With that conceptual background in place, the manner in which the SSAGs nonetheless influence courts’ spousal support awards is difficult to summarize in a practical sense. (And it’s worth noting that in one case called Bell v. Bell (2009), 2009 BCCA 280, 2009 CarswellBC 1588, both trial and appeal level courts determined that the SSAGs were not even “useful” in light of the husband’s $650,000 annual income).
A survey of some fairly recent cases reveals that when the payor spouse’s income is close to the $350,000 mark, courts seem somewhat more likely to make an award that is closer to the SSAGs-recommended amount (see for example Marzara v. Marzara (2011), 2011 CarswellBC 742, 2011 BCSC 408 (B.C. S.C.), where the low end of support was ordered given the circumstances and the husband’s $375,000 income; see also Abelson v. Mitra, 2008 BCSC 1197, 2008 CarswellBC 1873,  B.C.J. No. 1672, 59 R.F.L. (6th) 364 (B.C. S.C.).

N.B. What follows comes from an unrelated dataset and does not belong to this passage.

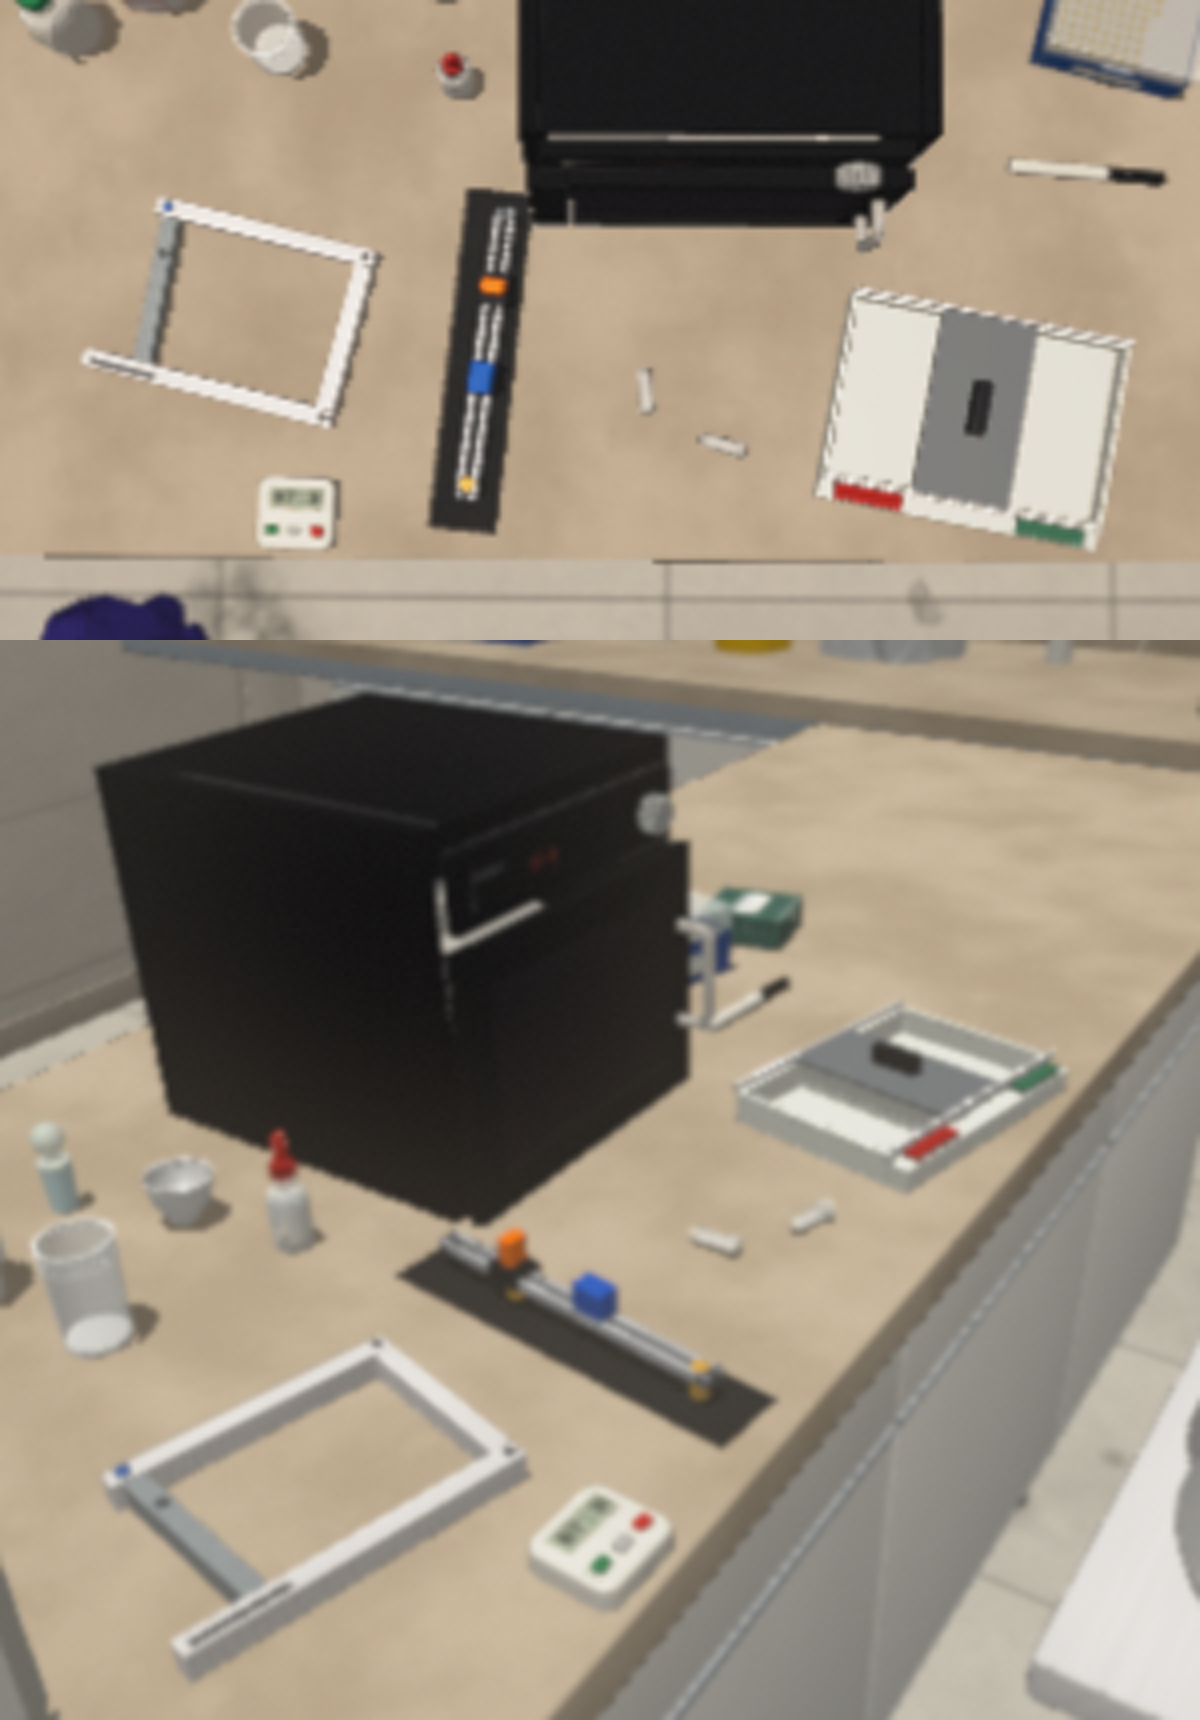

Conversely, the further from the $350,000 income figure, the less influential the SSAGs appear to be in the courts’ determinations; there seems a willingness to abandon the SSAGs-suggested amounts entirely in favour of an award that – while still proportionate – is better tailored to the individual circumstance but can be on either high or low end of the range. For example, in Denofrio v. Denofrio (2009), 72 R.F.L. (6th) 52 (Ont. S.C.J.), the husband earned $4.1 million per year and was ordered to pay $15,000 tax-free in monthly interim support, despite the wife’s request for $150,000 per month. Contrast that to McCain v. McCain, 2012 ONSC 7344, 2012 CarswellOnt 16853 (Ont. S.C.J.), where the husband earned more than $9 million annually, and despite their long-term traditional marriage, the wife was ordered to receive $175,000 in temporary monthly support which was still an amount below the SSAGs range. Similarly in Elgner v. Elgner, 2010 ONSC 1578 (Ont. Div. Ct.) the husband earned between $2.8 and $3.9 million a year, and was ordered to pay to his wife of 33 years $100,000 per month, which was on the low end of the formula amount as well.
Frankly — as with all spousal support decisions – the exceptionally high-income-earner cases go in many different directions. And even discounting the fact that they are relatively few and far between, it may be too early to declare that there is a discernible trend to them. The courts have been deliberately instilled with considerable discretion, so the path of future cases will continue to develop incrementally, on a case-by-case, decision-by-decision basis.